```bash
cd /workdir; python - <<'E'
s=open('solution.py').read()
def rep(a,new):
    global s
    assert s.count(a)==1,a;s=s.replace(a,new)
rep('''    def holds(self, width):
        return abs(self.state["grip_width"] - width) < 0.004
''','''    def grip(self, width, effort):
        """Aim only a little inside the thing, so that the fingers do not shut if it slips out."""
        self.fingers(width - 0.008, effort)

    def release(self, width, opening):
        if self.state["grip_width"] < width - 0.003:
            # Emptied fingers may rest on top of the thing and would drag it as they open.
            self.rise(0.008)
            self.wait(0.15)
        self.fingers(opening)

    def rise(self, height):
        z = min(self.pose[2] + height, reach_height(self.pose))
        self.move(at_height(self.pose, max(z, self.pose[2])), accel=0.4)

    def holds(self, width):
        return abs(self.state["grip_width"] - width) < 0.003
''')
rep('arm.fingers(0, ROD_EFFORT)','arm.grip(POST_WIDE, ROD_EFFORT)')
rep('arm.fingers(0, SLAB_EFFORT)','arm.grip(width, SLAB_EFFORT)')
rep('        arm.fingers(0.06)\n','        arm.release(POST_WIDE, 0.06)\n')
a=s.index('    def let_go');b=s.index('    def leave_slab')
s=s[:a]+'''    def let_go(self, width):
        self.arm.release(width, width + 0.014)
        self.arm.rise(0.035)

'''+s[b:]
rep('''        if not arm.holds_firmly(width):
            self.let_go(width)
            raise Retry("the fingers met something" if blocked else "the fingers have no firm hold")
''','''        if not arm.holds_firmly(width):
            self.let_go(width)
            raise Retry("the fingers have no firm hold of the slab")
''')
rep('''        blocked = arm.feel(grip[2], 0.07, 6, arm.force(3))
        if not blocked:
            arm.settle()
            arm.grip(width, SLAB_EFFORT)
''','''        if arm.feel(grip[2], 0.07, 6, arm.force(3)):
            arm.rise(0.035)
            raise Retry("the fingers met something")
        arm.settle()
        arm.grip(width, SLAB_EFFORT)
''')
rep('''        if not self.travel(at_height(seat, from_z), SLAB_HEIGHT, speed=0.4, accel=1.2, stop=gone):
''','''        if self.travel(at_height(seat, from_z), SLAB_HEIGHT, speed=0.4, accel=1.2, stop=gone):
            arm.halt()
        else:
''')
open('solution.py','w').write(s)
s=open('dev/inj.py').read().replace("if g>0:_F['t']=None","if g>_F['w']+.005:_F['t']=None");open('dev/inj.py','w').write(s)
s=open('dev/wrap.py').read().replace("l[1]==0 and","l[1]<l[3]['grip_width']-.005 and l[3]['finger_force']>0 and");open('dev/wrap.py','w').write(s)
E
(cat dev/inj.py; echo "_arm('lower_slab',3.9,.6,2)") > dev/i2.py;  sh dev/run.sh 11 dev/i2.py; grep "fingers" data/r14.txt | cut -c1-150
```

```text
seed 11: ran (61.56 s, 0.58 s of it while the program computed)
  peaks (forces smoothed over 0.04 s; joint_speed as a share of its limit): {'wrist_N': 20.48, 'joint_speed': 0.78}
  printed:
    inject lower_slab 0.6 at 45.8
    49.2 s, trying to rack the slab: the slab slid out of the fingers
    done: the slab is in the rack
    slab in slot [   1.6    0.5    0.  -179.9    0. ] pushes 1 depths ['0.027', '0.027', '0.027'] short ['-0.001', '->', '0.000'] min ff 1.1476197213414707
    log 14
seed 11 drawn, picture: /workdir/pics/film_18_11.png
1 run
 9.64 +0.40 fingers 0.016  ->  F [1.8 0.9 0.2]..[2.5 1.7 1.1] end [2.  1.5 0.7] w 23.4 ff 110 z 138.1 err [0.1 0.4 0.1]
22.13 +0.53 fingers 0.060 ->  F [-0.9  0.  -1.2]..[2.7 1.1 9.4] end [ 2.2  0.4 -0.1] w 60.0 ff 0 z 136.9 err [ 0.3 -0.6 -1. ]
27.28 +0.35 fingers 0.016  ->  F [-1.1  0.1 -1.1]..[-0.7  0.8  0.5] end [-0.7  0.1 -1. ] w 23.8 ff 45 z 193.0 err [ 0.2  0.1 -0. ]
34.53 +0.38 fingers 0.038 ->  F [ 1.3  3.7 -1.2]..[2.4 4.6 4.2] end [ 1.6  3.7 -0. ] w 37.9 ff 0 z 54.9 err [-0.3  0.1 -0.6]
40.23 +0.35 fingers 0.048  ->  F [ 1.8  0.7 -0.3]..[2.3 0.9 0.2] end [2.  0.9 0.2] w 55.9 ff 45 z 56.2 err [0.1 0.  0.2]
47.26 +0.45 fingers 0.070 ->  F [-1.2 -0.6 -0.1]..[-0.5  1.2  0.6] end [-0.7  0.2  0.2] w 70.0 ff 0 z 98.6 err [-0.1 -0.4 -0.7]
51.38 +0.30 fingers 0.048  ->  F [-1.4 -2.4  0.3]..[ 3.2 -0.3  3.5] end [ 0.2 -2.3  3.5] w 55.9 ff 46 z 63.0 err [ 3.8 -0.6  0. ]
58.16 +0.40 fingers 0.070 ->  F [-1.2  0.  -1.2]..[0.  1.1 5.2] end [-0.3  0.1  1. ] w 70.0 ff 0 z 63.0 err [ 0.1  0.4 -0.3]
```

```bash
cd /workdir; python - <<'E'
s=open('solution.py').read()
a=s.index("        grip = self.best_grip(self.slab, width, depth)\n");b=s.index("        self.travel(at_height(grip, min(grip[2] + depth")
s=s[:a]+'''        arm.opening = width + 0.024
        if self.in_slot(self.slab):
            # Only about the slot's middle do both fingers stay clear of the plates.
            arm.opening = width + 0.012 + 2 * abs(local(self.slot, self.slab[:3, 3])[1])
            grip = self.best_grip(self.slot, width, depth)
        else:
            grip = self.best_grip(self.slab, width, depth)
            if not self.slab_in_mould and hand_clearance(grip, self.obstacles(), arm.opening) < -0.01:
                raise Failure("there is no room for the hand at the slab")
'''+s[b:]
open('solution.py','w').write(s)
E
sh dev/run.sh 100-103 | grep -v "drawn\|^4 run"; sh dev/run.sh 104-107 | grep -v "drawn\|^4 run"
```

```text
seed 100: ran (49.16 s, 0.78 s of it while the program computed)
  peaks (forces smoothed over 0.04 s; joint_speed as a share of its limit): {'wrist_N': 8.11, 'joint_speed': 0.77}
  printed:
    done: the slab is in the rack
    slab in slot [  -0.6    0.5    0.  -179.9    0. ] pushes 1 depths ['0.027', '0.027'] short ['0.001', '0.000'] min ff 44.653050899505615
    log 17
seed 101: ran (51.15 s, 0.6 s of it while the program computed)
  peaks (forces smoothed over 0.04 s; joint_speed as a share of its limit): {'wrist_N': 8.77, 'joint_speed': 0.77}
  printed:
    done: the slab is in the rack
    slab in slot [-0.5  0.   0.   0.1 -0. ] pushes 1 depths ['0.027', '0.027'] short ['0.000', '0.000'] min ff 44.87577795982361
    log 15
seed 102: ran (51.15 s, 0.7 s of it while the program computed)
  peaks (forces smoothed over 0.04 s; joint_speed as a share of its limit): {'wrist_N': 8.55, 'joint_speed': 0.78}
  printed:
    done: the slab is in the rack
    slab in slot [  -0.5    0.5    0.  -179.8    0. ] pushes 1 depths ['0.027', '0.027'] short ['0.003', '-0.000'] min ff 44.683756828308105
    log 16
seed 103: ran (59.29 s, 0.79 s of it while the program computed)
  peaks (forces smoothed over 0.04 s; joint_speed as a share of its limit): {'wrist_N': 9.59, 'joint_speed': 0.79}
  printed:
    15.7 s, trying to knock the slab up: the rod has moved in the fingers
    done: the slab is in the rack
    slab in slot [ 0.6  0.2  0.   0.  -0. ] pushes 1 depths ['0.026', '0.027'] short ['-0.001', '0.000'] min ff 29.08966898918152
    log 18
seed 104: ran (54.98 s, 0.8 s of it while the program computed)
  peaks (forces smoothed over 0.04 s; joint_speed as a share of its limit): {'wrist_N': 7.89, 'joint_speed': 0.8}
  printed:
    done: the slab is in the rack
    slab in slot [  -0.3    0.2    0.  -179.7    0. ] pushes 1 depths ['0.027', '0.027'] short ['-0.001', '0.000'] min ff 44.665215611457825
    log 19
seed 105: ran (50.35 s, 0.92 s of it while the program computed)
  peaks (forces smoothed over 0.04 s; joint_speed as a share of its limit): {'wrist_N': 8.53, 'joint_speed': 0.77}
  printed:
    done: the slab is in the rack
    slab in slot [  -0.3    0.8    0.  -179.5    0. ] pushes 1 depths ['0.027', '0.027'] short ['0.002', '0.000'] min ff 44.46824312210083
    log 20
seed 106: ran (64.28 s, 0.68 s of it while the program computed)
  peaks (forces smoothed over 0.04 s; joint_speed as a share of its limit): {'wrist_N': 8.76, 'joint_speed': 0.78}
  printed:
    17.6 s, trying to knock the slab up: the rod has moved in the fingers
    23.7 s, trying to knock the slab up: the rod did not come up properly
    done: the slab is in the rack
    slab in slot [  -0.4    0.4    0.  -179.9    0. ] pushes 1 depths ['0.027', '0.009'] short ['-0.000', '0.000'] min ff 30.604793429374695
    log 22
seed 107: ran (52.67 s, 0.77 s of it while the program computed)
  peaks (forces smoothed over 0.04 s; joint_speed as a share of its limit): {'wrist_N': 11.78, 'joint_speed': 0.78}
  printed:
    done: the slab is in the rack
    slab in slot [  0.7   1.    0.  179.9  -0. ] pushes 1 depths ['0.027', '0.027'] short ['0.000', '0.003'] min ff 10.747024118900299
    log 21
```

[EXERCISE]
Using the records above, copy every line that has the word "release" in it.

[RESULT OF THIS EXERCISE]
    def release(self, width, opening):
rep('        arm.fingers(0.06)\n','        arm.release(POST_WIDE, 0.06)\n')
        self.arm.release(width, width + 0.014)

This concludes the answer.